Cuba Signs Historical Cultural Agreement With National Writers Association of South Africa
The engagements are rooted in a deeper historical and political solidarity between South Africa and Cuba
The National Writers Association of South Africa (NWASA), with the Department of International Relations and Cooperation (DIRCO) serving as a supporter and observer, on Tuesday 5 May 2026 signed a Cultural Partnership Agreement with the Union of Writers and Artists of Cuba (UNEAC).
The Cultural Partnership Agreement establishes a framework for bilateral cooperation in the development and promotion of literature, grounded in shared values of cultural diversity, human dignity, freedom of expression, and international solidarity between the Republic of Cuba and South Africa.
The agreement also affirms the role of writers as interpreters of social reality and custodians of collective memory, while promoting non-partisan engagement with global issues affecting literature and humanity.
The high-level meeting was held at the Cuban Embassy in Pretoria with the Ambassador Rodriguez Pineli in attendance, together with the Dirco delegation consisting of BJ Erasmus (Deputy Director: Sub-directorate: Caribbean; Directorate Mexico, Central America and the Caribbean) and L Sekhasimbe a senior foreign officer.
The NWASA delegation who attended the ceremony was Molaodi wa Sekake (NWASA acting president), Dr. Lebogang Lance Nawa (NWASA secretary-general), Dr. Mongane Wally Serote, Mothobi Mutloatse and Professor. Kwesi Prah - all members of NWASA’s Council of Elders.
The meeting marks a significant milestone in strengthening cultural diplomacy and literary cooperation between South Africa and Cuba.

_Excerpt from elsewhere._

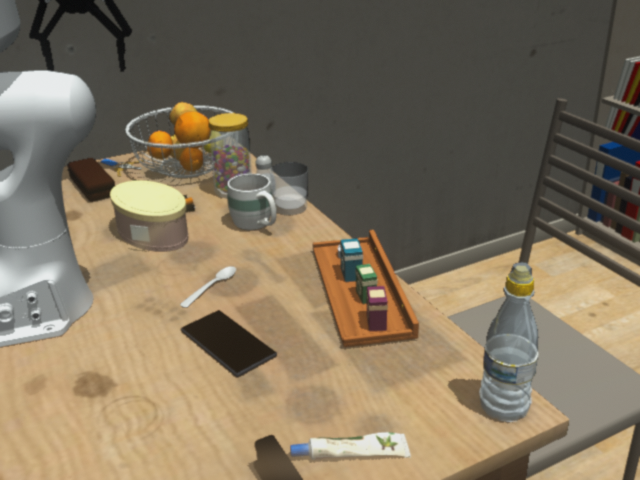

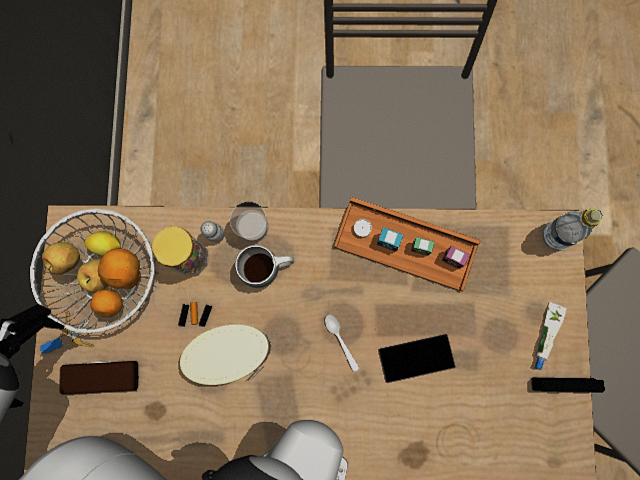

Central to the engagement is the formal signing of a Cultural Partnership Agreement between NWASA and the Union of Writers and Artists of Cuba (UNEAC).
The signing is the culmination of a deliberate and steadily evolving relationship between NWASA and Cuban literary institutions, dating back to early engagements in South Africa.

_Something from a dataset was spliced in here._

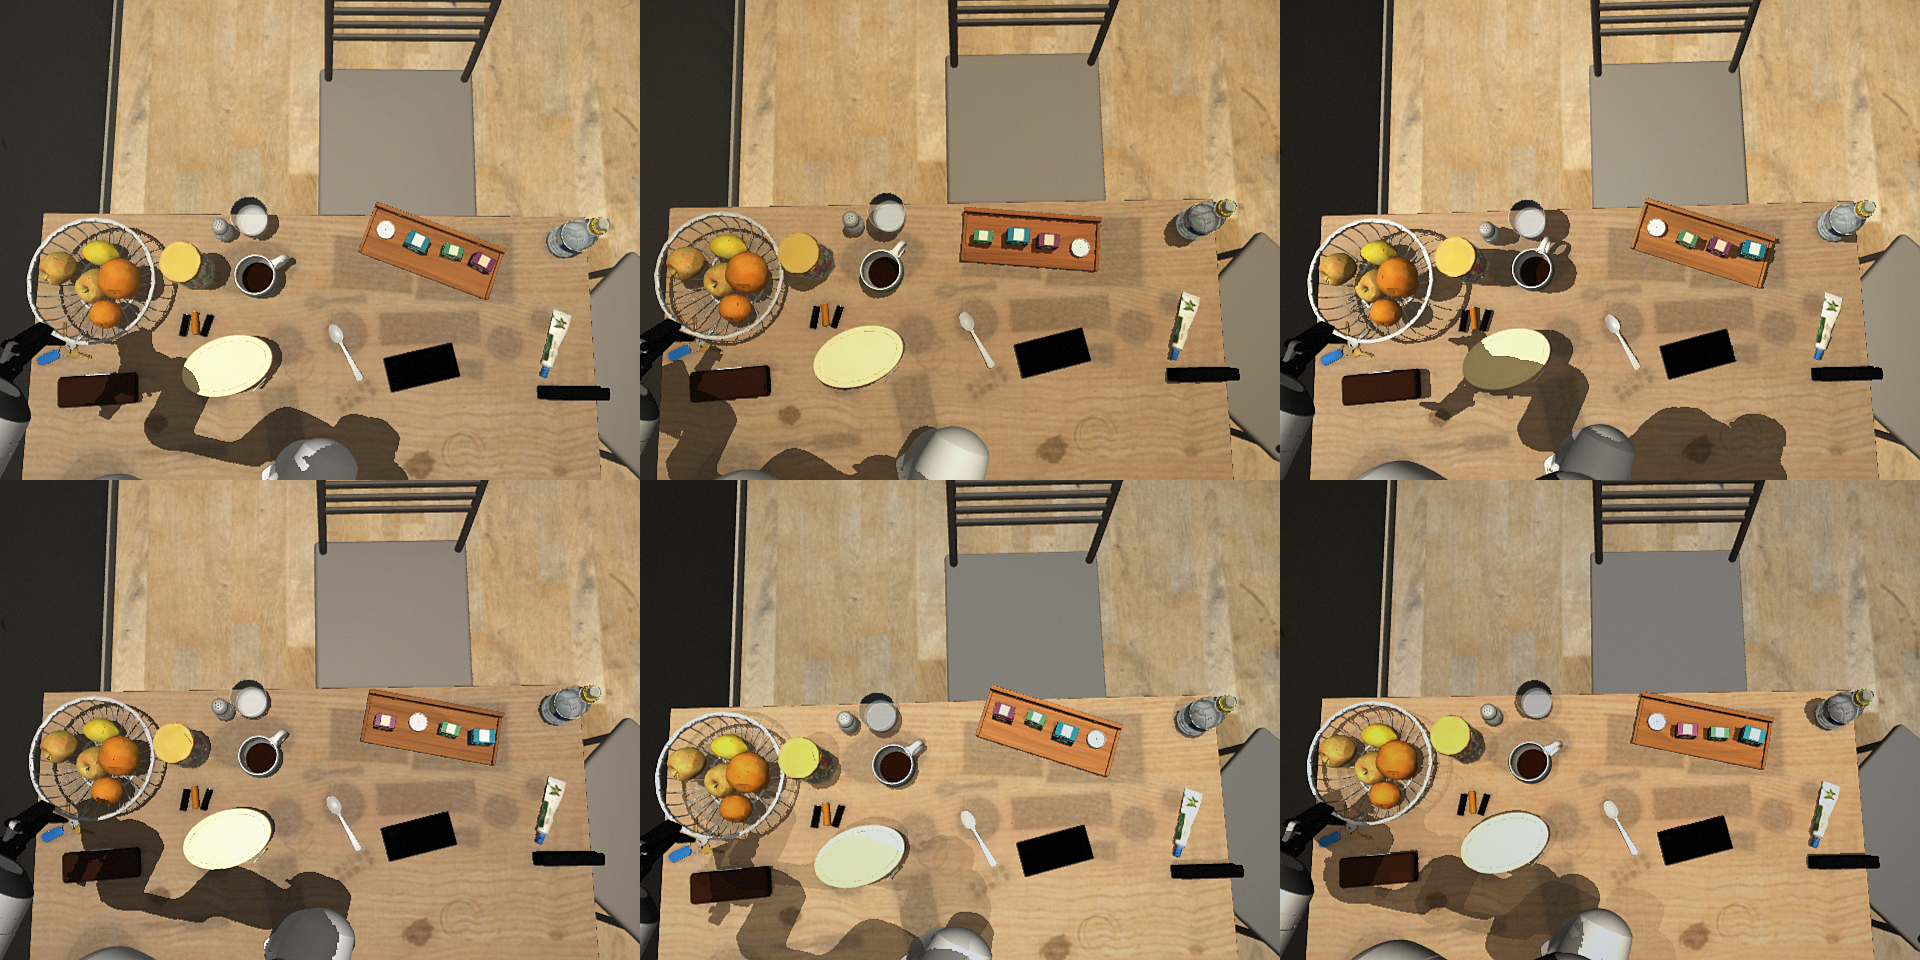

On 21 June 2023, NWASA leadership held a foundational meeting with Lauren Luis Acosta, former Diplomatic Attaché for Press and Cultural Affairs at the Cuban Embassy in Pretoria. This engagement was aimed at fostering relations with Cuban writers and followed NWASA’s principled public stance in defence of Afro-Cuban poet Nancy Morejón against the unceremonious exclusion a month earlier from France’s poetry festival, le Marché de la Poésie, otherwise also known as the Poetry Market,
At the meeting, NWASA and the Cuban Embassy laid the groundwork for formal cooperation, with both parties expressing commitment to institutionalising relations between organised writers in Cuba and South Africa, including prospects for joint literary projects and exchanges.
This early diplomatic-cultural interface was followed by a landmark engagement in Havana, Cuba, on 22 February 2025, where NWASA Acting President Molaodi wa Sekake met with UNEAC President Mairely Ramón Delgado (Dazra Novak) at UNEAC headquarters.
Held on the sidelines of the 33rd Havana International Book Fair – where South Africa was the guest of honour and over 40 countries were represented – the meeting advanced concrete areas of collaboration, including translation of literary works, exchange programmes, and sustained intellectual engagement between writers of both nations.
The engagements are rooted in a deeper historical and political solidarity between South Africa and Cuba, extending between the late 1980s and early 1990s into literary formations such as NWASA’s predecessor, the Congress of South African Writers (COSAW), and expressed through ongoing acts of mutual support within global cultural platforms.
And also reflects a deepening of historic ties between South Africa and Cuba, anchored in solidarity, shared struggles and a mutual commitment to cultural and intellectual exchange. It affirms the growing importance of public and cultural diplomacy as instruments for fostering mutual understanding between nations.
NWASA views this partnership as a strategic platform to elevate South African literature globally, expand access to new audiences, and build enduring relationships with writers and cultural institutions across the world, the association said in a statement.